L'âge légal de la retraite, ce n'est donc pas une plaisanterie, ou un point d'honneur absurde. Je comprends ceux qui se battent pour leur retraite à soixante ans, même si je continue à travailler dans des conditions plus qu'agréables bien qu'étant né en 1947, tout en bénéficiant de quelques petites retraites (je n'ai jamais eu d'emploi à plein temps) additionnées depuis que j'en ai 65.

COUPURE MINEUR(E)/MAJEUR(E) ?

On sait que François Fillon, pour retrouver des voix dans son électorat, vient de reprendre une idée de Sarkozy - idée funeste même si elle paraît à beaucoup de bon sens - , celle d'abaisser à 16 ans l'âge de la responsabilité pénale, alors qu'actuellement, en France, la majorité civile se situe à 18 ans. Cela depuis 1974, sous le gouvernement de Giscard, grâce à une de ces nombreuses lois de modernisation qui ont suivi mai 1968. Auparavant, pour moi par exemple, c'était 21 ans. Dans tous les cas, passer du statut de mineur à celui de majeur n'est jamais une mince affaire. Comme me le disait un ethnologue africain rencontré au Wiko de Berlin, le problème de certaines de nos sociétés, c'est qu'il n'y a pas pour cela de rite de passage, juste une promotion mécanique et déshumanisée.

Le 16 janvier 1968 a donc été une date pour le Français que je suis : la veille, j'étais mineur, et ce jour-là, sans avoir rien à faire, j'étais devenu majeur.
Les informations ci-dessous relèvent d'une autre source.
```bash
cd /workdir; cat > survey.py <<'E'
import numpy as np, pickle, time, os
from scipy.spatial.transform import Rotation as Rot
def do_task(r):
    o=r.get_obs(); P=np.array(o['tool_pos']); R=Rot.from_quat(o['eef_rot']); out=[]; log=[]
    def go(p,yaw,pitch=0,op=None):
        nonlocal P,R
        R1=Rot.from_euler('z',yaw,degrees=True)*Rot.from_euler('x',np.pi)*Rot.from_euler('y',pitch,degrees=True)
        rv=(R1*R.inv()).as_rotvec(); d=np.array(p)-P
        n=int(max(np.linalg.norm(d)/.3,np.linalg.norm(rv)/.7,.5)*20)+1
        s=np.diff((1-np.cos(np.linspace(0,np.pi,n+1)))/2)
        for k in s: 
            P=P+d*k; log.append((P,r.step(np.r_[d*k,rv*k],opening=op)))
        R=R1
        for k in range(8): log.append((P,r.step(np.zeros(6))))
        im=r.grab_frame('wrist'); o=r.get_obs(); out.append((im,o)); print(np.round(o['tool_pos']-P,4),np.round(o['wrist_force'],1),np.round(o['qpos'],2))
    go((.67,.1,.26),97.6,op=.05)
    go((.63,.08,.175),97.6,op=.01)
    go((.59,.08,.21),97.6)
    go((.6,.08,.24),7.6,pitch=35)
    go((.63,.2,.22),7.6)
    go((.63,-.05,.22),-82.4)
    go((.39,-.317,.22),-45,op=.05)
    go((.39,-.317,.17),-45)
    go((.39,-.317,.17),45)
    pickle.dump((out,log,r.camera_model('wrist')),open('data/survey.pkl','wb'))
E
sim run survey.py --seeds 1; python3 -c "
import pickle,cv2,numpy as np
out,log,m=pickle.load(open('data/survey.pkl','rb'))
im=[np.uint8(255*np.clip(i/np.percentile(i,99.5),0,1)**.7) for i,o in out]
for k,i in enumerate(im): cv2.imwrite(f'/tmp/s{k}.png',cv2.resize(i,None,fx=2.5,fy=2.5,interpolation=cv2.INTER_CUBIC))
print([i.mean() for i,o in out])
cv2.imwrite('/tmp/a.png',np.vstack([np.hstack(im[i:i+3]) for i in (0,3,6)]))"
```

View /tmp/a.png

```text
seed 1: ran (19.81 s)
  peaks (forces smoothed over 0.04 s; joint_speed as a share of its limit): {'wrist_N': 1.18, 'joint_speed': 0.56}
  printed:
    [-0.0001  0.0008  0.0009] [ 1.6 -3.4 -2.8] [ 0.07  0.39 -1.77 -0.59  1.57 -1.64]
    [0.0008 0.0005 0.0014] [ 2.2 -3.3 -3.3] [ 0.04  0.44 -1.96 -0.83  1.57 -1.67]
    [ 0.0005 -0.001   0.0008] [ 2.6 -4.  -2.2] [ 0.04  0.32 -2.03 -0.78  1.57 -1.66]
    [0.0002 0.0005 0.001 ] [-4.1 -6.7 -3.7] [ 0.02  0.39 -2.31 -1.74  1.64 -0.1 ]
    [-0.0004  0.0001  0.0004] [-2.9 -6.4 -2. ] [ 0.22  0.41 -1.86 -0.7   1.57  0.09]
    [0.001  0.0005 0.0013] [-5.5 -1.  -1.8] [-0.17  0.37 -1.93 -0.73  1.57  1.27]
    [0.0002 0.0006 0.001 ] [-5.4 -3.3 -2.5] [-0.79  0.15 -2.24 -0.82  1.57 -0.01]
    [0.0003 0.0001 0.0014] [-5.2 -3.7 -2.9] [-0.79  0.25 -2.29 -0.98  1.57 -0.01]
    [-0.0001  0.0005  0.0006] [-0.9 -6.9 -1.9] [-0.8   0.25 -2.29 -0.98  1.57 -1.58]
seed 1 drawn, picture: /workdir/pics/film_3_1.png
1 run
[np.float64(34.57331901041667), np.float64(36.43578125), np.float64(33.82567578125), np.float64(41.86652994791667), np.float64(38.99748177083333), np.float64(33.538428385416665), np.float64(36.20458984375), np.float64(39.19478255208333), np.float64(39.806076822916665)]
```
Mon père marqua le coup en m'aidant à ouvrir mon premier compte-chèque dans une agence du CIC de la Chaussée d'Antin.

COUPURE DE GÉNÉRATIONS AU CINÉMA ?

Je viens d'écrire pour Bref un gros article sur les longs-métrages en un plan tournés sans coupures, et leur mystérieux enjeu (car nous nous ne voyons ni ne regardons jamais en continu), ce qui m'a donné l'occasion de repenser à la formule de Pascal Bonitzer, quand il dit que "toutes les querelles théoriques du cinéma se résument à la question : où faire passer la coupure ? Entre quels plans ? Entre quelles parties du corps ? du décor ? du ruban filmique ?" (Le Champ aveugle, 1982). Ce n'est sans doute pas un hasard si Bonitzer a réalisé en 2001 un film intitulé Petites coupures.
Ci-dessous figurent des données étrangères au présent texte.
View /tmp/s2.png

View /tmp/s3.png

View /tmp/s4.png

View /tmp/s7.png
À propos de ce cinéaste et ami, que j'ai connu aux Cahiers du Cinéma où il avait déjà écrit, avant que je n'y entre, des textes marquants, j'ai une histoire à raconter : celle de l'article qu'il écrivit en faveur du nouveau Fellini E la nave va, pour répondre à un pamphlet d'Olivier Assayas, lequel s'était attaqué au cinéaste dans le style "je vais vous déboulonner votre idole, vous allez voir". Pour être précis, Olivier venait de publier sur Et vogue le navire un article virulent sans ... coupure dans les Cahiers, et Bonitzer donna sa réaction et sa réponse, sans coupure non plus, dans le numéro suivant de la même revue. Rien à dire, c'est bénéfice pour tout le monde, et Fellini - que j'adore - n'est pas une vache sacrée. Seulement, Assayas s'est permis plus tard, dans un entretien-préface à un recueil où il reproduit son pamphlet, de raconter en termes sarcastiques le conseil de rédaction (où j'étais présent, et dont je me souviens très bien), dans lequel Pascal lui avait exprimé son désaccord. Pas du tout dans le style d'un Grand Ancien sermonnant le "jeune Turc", encore moins sur le ton de la fureur outragée - ce qu'Assayas prétend - mais simplement sur le ton de quelqu'un qui défend ce qu'il aime. Olivier n'a su voir dans le contre-article de Bonitzer que de la rivalité générationnelle, et c'est dommage. L'obsession de la coupure générationnelle est d'ailleurs une chose qui m'a plusieurs fois gêné dans ses écrits et ses films, ceux par ailleurs d'un gentil garçon (c'est son problème d'artiste, d'ailleurs, de ne pas faire des films plus âpres, tout en se réclamant du Rock et de Guy Debord). Concernant Pascal Bonitzer, en tout cas, Assayas a été aveugle à l'important : les gens qui font ou qui défendent ce qu'ils aiment n'ont pas d'âge.